Injury notwithstanding, most of us have enjoyed smooth operation of the joints connecting the bones in our body that allow us to walk, run, bend and contort in the enormous range that our bodies are capable of. Of course, that was then, and this is now. If you’re a baby boomer not every movement is as smooth and comfortable as it once was. And with most adults having just over 230 movable or semi-movable joints in their bodies, osteoarthritic joint pain that develops with age is not easily ignored.
Joints are Amazing
As an engineering feat, joints are quite remarkable. Lined with a substance called cartilage, joints are nearly frictionless machines. Cartilage is said to be about 8 times more slippery than ice and it serves as both a shock absorber and a reservoir for the lubricating fluid that helps protect the joint surface during load bearing and repetitive movement. While it is perfectly designed for its job, the problem is that cartilage has no blood vessels or nerves and a very limited ability to repair itself. This means that damage through injury or aging is not usually reversible.
Joint Damage Affects Many of Us
As a result, over 27million of us suffer the irreversible effects of osteoarthritis in America today. This means that every day we wake with aching and soreness in our joints or suffer from discomfort after periods of activity or overuse. The joints that are most affected are the load bearing joints in the feet, knees, hips and back and those small joints in the hands that we use almost constantly.
Fat Makes Joint Damage Worse
It is not a surprise that if the load bearing joints are the ones that are the most likely to be affected by osteoarthritis then carrying extra weight will likely make the problem worse. More surprising though is that not just the weight but the fat itself contributes to making the symptoms of osteoarthritis worse. While most of us think of fat as no more than something to be compressed and concealed by Spanx, at a cellular level fat is doing far more than just sitting around making you look pudgy. Fat produces a host of chemicals involved in everything from appetite control to inflammation. It is inflammation that is most important to you if you have osteoarthritis. Fat produces a group of chemicals called adipokines and many of these promote inflammation some specifically targeting joints.

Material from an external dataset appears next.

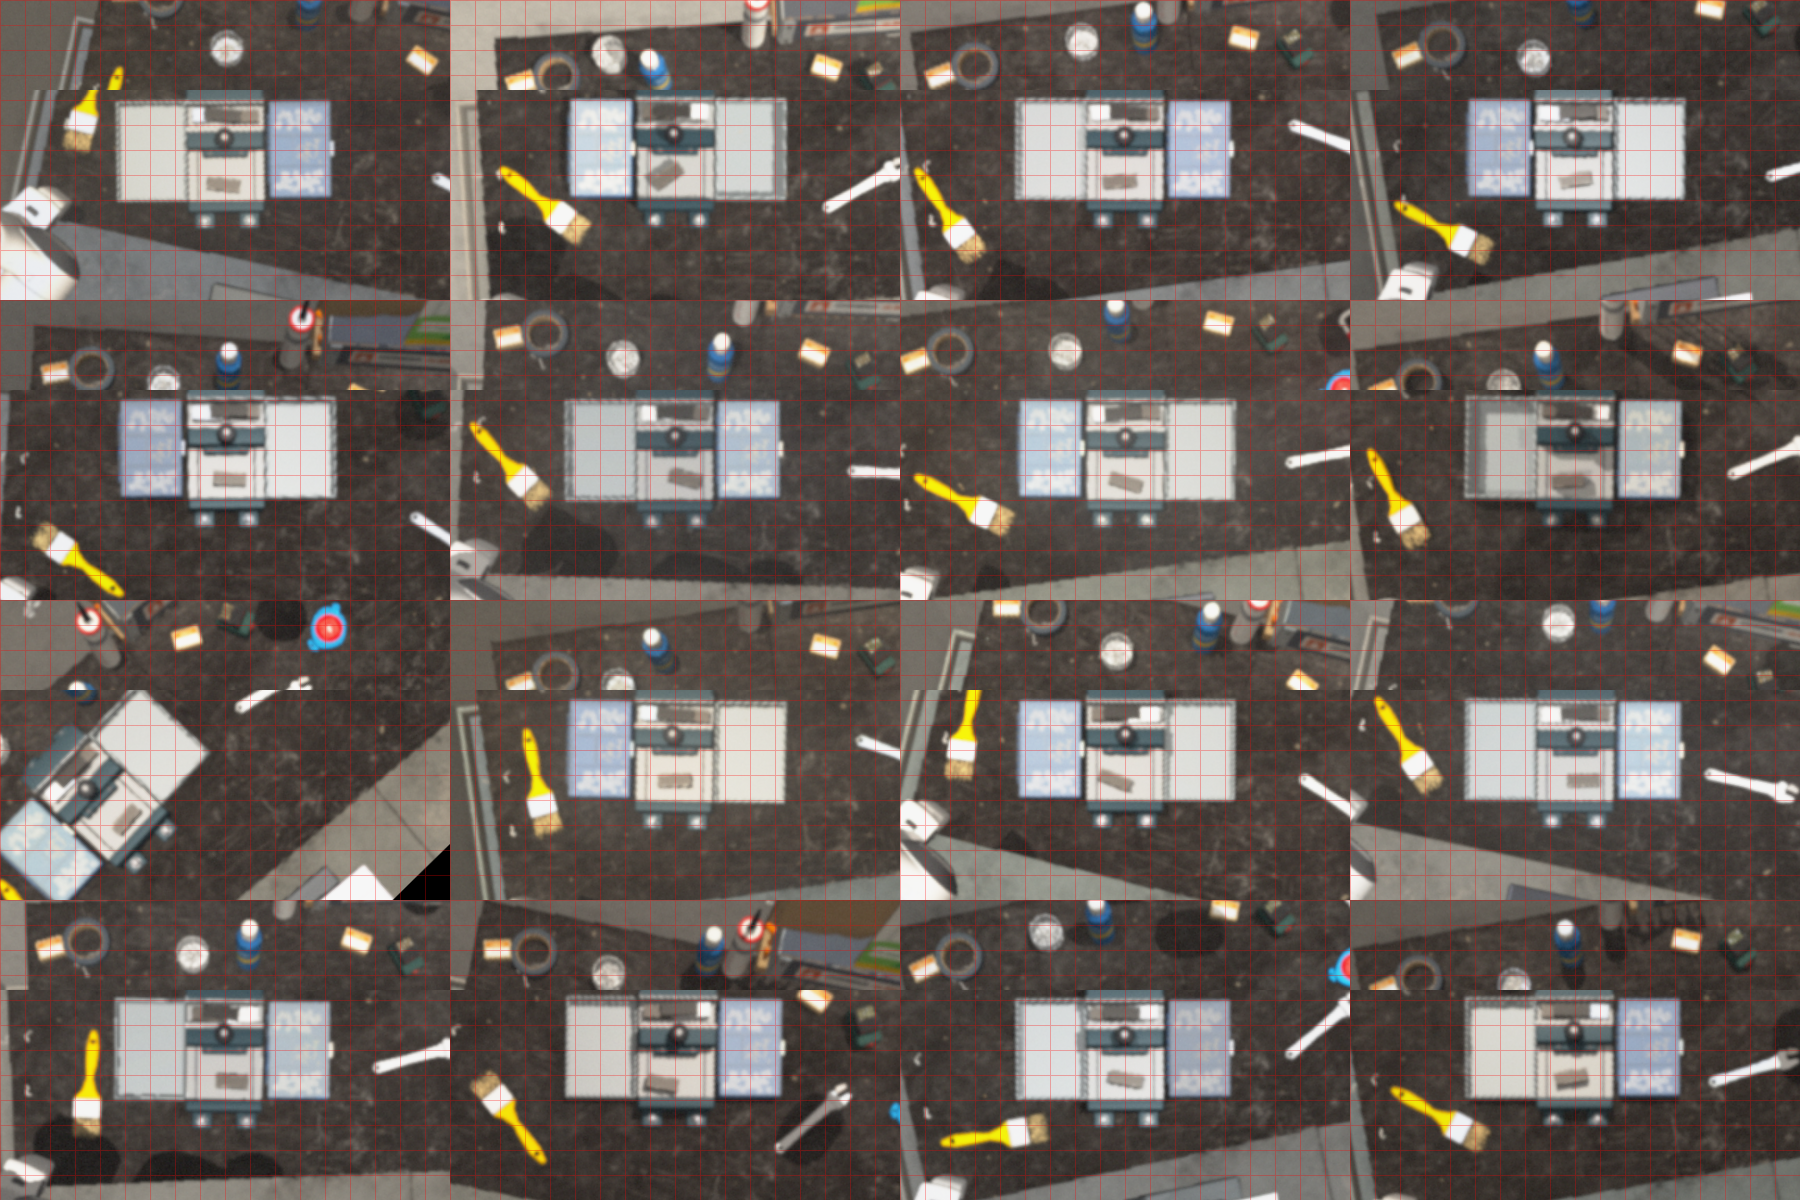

So not only does being overweight cause more stress and damage to joints that may already have osteoarthritis, chemicals released from fat cells actually contribute to the destruction of cartilage in joints that are not weight bearing. This is why being overweight can make osteoarthritis in your hands worse.
Keeping Your Joints Healthy
- If you want to keep a joint from degenerating the best way is to lose weight and keep the muscles surrounding the joint strong. If you don’t have extra weight and the muscles are sharing the load the stress on the joint is reduced.
- Keeping your muscles strong means working them regularly. This can be difficult if you already have discomfort from osteoarthritis. The most common exercise to work into your day is walking. It is low impact so you are not injuring joints while you do it and it is useful for the feet, knees and hips that are frequently affected by osteoarthritis.
- Other frequently employed exercises for people with osteoarthritis are water aerobics or swimming, yoga or Pilates, and cycling. Even gentle use of weights with bands or weight machines is beneficial. Of course, The last thing you want when you start an exercise program is to make your problem worse so consult with your doctor and ensure that you maintain proper body mechanics throughout the exercise to stay safe.
- Getting older does not mean we have to feel older, at least not all at once. If we don’t exercise the joints can’t stay healthy and eventually we pay for it so it is time to make a decision. You don’t have to be an athlete, just active.
- You don’t have to be in pain all the time either. There are many treatments available for osteoarthritis besides pain killers. Joint health is far more than simply taking a Tylenol. Come and talk with us about your options.
Finally, consider losing weight for the sake of your joints. This is not a simple task we know. Some people can do it on their own, but most can’t. That is a topic for another article but suffice to say, if you know you need help to lose weight, your best bet is to get help from a medical program that specializes in weight management. I accept that there may be bias in this advice.